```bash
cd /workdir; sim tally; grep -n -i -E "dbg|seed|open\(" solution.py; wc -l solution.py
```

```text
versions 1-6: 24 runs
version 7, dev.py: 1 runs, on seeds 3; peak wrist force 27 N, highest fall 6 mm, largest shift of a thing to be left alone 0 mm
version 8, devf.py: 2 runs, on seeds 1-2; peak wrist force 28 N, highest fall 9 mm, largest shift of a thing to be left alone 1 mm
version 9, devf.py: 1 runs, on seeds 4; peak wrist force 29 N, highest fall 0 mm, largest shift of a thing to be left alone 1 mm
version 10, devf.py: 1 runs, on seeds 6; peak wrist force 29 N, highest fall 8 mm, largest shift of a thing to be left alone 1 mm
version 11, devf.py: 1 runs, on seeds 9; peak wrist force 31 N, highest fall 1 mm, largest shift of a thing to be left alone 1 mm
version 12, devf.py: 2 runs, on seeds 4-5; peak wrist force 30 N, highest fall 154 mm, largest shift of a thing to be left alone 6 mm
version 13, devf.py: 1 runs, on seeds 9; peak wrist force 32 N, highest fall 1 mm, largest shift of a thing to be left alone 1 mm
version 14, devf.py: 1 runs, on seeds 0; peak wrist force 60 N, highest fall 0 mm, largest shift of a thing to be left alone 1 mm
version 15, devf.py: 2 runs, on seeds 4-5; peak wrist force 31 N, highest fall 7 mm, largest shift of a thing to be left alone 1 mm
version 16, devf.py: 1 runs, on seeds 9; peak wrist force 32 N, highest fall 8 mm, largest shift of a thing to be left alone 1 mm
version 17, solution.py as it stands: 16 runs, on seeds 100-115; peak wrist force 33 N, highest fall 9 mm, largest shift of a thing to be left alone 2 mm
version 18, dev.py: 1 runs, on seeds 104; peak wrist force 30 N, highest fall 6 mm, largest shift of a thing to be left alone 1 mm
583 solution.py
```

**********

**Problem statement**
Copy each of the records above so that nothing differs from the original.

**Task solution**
```bash
cd /workdir; sim tally; grep -n -i -E "dbg|seed|open\(" solution.py; wc -l solution.py
```

```text
versions 1-6: 24 runs
version 7, dev.py: 1 runs, on seeds 3; peak wrist force 27 N, highest fall 6 mm, largest shift of a thing to be left alone 0 mm
version 8, devf.py: 2 runs, on seeds 1-2; peak wrist force 28 N, highest fall 9 mm, largest shift of a thing to be left alone 1 mm
version 9, devf.py: 1 runs, on seeds 4; peak wrist force 29 N, highest fall 0 mm, largest shift of a thing to be left alone 1 mm
version 10, devf.py: 1 runs, on seeds 6; peak wrist force 29 N, highest fall 8 mm, largest shift of a thing to be left alone 1 mm
version 11, devf.py: 1 runs, on seeds 9; peak wrist force 31 N, highest fall 1 mm, largest shift of a thing to be left alone 1 mm
version 12, devf.py: 2 runs, on seeds 4-5; peak wrist force 30 N, highest fall 154 mm, largest shift of a thing to be left alone 6 mm
version 13, devf.py: 1 runs, on seeds 9; peak wrist force 32 N, highest fall 1 mm, largest shift of a thing to be left alone 1 mm
version 14, devf.py: 1 runs, on seeds 0; peak wrist force 60 N, highest fall 0 mm, largest shift of a thing to be left alone 1 mm
version 15, devf.py: 2 runs, on seeds 4-5; peak wrist force 31 N, highest fall 7 mm, largest shift of a thing to be left alone 1 mm
version 16, devf.py: 1 runs, on seeds 9; peak wrist force 32 N, highest fall 8 mm, largest shift of a thing to be left alone 1 mm
version 17, solution.py as it stands: 16 runs, on seeds 100-115; peak wrist force 33 N, highest fall 9 mm, largest shift of a thing to be left alone 2 mm
version 18, dev.py: 1 runs, on seeds 104; peak wrist force 30 N, highest fall 6 mm, largest shift of a thing to be left alone 1 mm
583 solution.py
```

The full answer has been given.